Outfitted for the road

Outfitters Originally uploaded by Payton Chung

Steven listed out his winter kit, so I thought I’d share as well what I wore today, with riding temperatures around 15-20° F (-5° to -10° C). Two rules: first, block the wind with lots of windproof fuzzy stuff, especially around your toes, fingers, and ears. Second, hit up spring clearances: they’ve already started, people! Get moving!

Clockwise from upper left, into the spiral:
– Neos Overshoes, $29.95, Sierra Trading Post (online, clearance; Hanig’s sells them locally)
– MEC Urbane Composite windproof fleece jacket (Polartec Power Shield High Loft fabric), C$140, MEC
– Rudy Project Fobos prescription sunglasses, approximately $150 with lenses ($80 without)
– Patagonia fleece earflap hat, $12?, Patagonia clearance bin
– Kenneth Cole boots; the fey salesman on Michigan Ave probably remembers the price but I don’t
– Acorn fleece socks. $4, EMS clearance bin
– Orange Pryme BMX helmet. I wear a smaller, better vented, more expensive helmet in the summer. $25, Boulevard Bike Shop
– MEC fleece-lined gauntlet over-mitts, C$29, MEC
– Red fleece liner gloves, $3, Gap clearance bin
Hint: if you have ever gone skiing, chances are very good that you already own equipment comparable to anything in the right half of this photo.

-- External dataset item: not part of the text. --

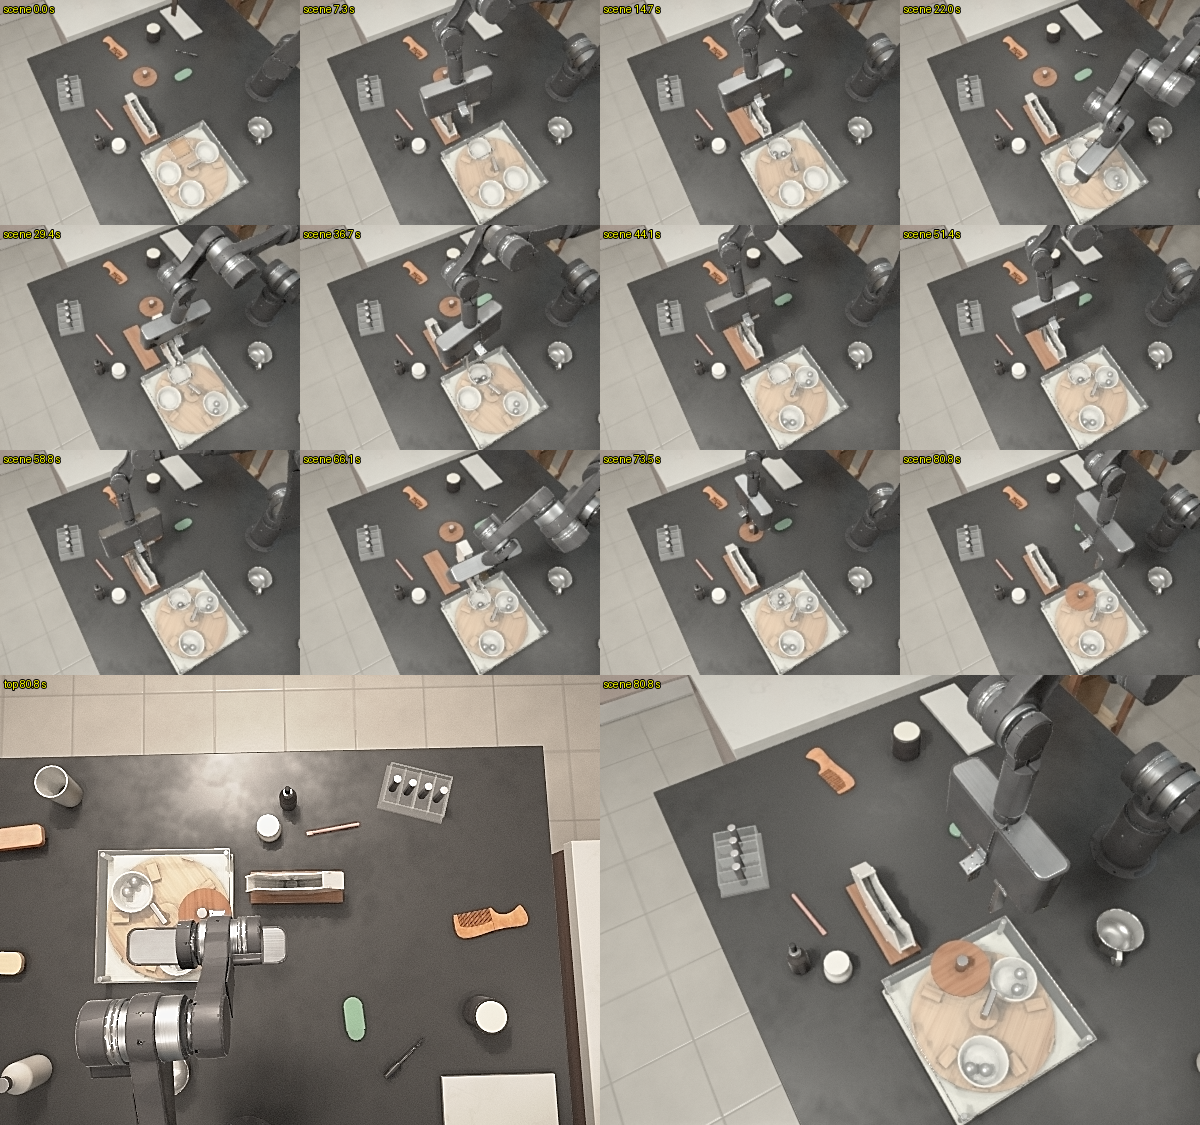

Not shown, because I’m still wearing them (in addition to the usual trousers + shirt office garb):
– Long johns, $8, Target
– Grey sweater, $30, Club Monaco

Also not shown, since they’re on the bicycle, but which stay there year-round anyways:
– Zefal plastic fenders, C$9, MEC
– Planet Bike Blaze head light, C$20, MEC
– Filzer i-Beam LED tail light, C$7, MEC

Yesterday, when it hit single digits (-15° C), I kind of overdid it and ended up sweaty. In addition to the above, I wore:
– Anon kids’ ski goggles (REI clearance bin, $19.93) in place of the glasses
– Fleece mittens (MEC, C$6) over the gloves, as a hand midlayer
– Midweight fleece long johns instead of the basic ones
– Brooks Brothers wool sweater
– A fine wool scarf

I can’t say it’s any faster to bike to work in the winter: although traffic is thinner, it takes a good 10-15 minutes to suit up/down — doubling what’s usually a 25-minute ride that’s already time-competitive with my nearly door-to-door train service. I don’t have set rules about what weather I’ll rule out, but winds above 25 MPH (40 km/h), temperatures below 0° F (-20° C), or a 40%+ chance of precipitation will usually do it — even though I own a raincoat, rain pants, and a balaclava (face mask), I do have my limits.

6 thoughts on “Outfitted for the road

  1. I’m gonna go back and detail the tech behind each item.

    I totally forgot my jacket. It’s a GORE Bike Wear “Balance” with Windstopper. It really does stop the wind.

    I forgot my lights, and I want more of ’em.

  2. >it takes a good 10-15 minutes to suit up/down — doubling what’s usually a 25-minute ride that’s already time-competitive with my nearly door-to-door train service.<

    OK, but I think you’re forgetting to mention that even travelling by train in the winter takes more time than it does in the summer. You probably spend at least an extra 5 minutes suiting-up your walking-winter gear.

  3. Yeah, Steve, I was wondering how you got by with just a jersey. Lights are inexplicably silly-cheap at MEC, even if the whole “going to Canada” bit kind of cancels that out.

    Actually, Kevin, my walking gear is just the same coat and a hat; no need for three layers over head, feet, or hands. Plus, anecdotally the trains are marginally faster; no track construction and shorter dwell times since there are fewer passengers.

  4. I once looked at lobsters, but a dexterity test (can I fish keys out from my back pocket with these on?) showed that they were no better than basic mitts. Of course, I didn’t realize that I’d eventually switch (on one of my bikes) from Shimano rapid-fires to SRAM Attacks, which require a little more finger action, but it still works out fine — and much cheaper.

    I wear convertible mitts most of the time, though.